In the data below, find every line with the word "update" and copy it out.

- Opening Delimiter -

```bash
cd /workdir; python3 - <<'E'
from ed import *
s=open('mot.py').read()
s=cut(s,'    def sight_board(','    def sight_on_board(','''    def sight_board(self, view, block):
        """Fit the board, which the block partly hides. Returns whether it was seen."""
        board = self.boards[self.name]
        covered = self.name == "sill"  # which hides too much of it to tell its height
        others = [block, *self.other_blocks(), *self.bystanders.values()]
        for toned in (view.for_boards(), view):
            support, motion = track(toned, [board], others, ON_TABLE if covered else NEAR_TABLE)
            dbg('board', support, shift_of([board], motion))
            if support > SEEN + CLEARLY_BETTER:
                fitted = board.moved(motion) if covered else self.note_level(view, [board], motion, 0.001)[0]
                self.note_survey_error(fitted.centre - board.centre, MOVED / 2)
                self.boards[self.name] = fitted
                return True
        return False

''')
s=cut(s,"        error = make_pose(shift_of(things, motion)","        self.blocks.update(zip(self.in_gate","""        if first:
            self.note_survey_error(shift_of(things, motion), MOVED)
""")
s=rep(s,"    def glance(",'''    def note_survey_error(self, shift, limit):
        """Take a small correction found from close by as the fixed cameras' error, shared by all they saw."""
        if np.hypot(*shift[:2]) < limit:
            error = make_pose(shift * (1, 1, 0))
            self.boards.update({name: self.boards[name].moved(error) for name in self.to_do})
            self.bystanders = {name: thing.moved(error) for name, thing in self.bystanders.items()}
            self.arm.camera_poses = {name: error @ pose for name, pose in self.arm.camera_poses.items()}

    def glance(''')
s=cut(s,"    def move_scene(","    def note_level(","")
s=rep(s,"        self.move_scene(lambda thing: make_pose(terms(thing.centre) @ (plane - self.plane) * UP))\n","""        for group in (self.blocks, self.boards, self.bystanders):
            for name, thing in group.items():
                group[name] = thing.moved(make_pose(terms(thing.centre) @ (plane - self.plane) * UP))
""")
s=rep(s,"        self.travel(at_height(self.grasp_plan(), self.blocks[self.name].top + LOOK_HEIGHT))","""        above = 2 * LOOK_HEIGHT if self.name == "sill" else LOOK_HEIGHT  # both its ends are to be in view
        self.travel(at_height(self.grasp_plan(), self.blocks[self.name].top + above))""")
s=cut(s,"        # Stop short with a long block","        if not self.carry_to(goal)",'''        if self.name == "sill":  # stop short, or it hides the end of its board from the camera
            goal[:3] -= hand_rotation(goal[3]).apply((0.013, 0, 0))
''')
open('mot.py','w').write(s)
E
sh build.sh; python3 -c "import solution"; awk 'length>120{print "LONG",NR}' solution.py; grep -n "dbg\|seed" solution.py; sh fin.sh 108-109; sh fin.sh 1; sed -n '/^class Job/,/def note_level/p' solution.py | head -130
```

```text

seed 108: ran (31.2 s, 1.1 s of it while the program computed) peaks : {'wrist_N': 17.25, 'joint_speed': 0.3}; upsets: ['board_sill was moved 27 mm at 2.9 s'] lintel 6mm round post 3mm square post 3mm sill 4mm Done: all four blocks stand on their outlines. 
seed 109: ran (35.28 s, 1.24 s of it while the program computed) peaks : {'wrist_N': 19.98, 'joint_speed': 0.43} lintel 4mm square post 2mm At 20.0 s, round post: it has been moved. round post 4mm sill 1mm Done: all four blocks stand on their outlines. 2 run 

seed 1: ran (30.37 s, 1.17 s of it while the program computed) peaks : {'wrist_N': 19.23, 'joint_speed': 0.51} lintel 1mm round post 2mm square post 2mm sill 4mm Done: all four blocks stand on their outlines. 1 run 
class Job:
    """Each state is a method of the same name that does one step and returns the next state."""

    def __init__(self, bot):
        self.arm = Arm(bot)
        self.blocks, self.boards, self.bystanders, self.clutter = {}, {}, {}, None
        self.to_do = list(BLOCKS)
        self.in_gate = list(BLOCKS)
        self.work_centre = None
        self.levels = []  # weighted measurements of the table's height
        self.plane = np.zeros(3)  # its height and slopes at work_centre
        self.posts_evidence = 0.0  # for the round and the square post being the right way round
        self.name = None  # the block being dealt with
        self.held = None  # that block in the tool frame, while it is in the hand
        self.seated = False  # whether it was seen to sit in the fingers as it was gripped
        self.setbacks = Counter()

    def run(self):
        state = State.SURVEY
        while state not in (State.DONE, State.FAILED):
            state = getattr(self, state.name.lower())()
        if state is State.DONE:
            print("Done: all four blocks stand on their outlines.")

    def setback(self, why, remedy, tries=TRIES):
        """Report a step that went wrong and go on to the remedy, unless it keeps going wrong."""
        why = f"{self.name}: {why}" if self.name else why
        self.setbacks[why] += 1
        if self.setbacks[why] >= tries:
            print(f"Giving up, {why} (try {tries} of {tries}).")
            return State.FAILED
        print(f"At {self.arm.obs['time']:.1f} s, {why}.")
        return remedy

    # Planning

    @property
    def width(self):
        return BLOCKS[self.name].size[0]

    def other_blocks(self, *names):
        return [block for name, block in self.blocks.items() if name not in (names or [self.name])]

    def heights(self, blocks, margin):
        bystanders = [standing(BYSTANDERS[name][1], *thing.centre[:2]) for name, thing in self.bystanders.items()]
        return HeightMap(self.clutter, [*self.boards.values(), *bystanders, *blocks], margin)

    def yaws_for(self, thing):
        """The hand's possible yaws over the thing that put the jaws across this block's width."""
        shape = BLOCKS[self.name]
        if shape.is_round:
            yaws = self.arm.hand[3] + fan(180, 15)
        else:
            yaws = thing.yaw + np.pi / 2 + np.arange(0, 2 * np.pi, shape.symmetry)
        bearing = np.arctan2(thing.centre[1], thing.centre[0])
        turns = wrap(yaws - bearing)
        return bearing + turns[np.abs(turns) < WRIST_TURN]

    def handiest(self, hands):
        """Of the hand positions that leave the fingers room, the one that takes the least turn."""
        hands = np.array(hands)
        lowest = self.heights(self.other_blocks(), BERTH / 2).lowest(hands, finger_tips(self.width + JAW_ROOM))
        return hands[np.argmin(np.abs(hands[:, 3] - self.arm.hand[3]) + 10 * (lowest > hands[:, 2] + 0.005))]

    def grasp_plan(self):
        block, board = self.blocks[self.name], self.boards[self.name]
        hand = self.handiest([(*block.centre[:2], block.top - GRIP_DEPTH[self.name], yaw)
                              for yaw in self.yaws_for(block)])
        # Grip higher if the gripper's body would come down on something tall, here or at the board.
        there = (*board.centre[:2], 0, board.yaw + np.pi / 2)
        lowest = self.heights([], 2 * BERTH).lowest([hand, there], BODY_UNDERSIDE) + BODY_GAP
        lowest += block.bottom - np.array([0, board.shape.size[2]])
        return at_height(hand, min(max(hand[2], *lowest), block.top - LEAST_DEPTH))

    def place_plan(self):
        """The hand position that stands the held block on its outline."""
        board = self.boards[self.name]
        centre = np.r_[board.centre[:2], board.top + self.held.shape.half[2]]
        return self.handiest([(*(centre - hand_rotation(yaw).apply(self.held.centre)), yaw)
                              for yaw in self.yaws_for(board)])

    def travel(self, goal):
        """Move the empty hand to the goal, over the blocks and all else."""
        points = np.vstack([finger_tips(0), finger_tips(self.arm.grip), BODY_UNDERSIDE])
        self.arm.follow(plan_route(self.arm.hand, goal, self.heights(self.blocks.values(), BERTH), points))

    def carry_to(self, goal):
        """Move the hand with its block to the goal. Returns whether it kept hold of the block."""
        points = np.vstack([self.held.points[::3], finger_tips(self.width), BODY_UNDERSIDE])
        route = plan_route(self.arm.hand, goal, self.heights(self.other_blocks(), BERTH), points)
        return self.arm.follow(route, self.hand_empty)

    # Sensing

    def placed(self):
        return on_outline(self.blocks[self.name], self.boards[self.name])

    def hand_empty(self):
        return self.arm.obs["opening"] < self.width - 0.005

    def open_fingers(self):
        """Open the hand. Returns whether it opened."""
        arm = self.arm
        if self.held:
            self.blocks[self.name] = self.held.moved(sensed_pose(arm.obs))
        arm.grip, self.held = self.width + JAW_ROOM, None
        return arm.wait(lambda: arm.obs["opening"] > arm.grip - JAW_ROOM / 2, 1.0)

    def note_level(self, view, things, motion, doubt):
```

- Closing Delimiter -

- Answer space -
s=cut(s,"        error = make_pose(shift_of(things, motion)","        self.blocks.update(zip(self.in_gate","""        if first:
            self.boards.update({name: self.boards[name].moved(error) for name in self.to_do})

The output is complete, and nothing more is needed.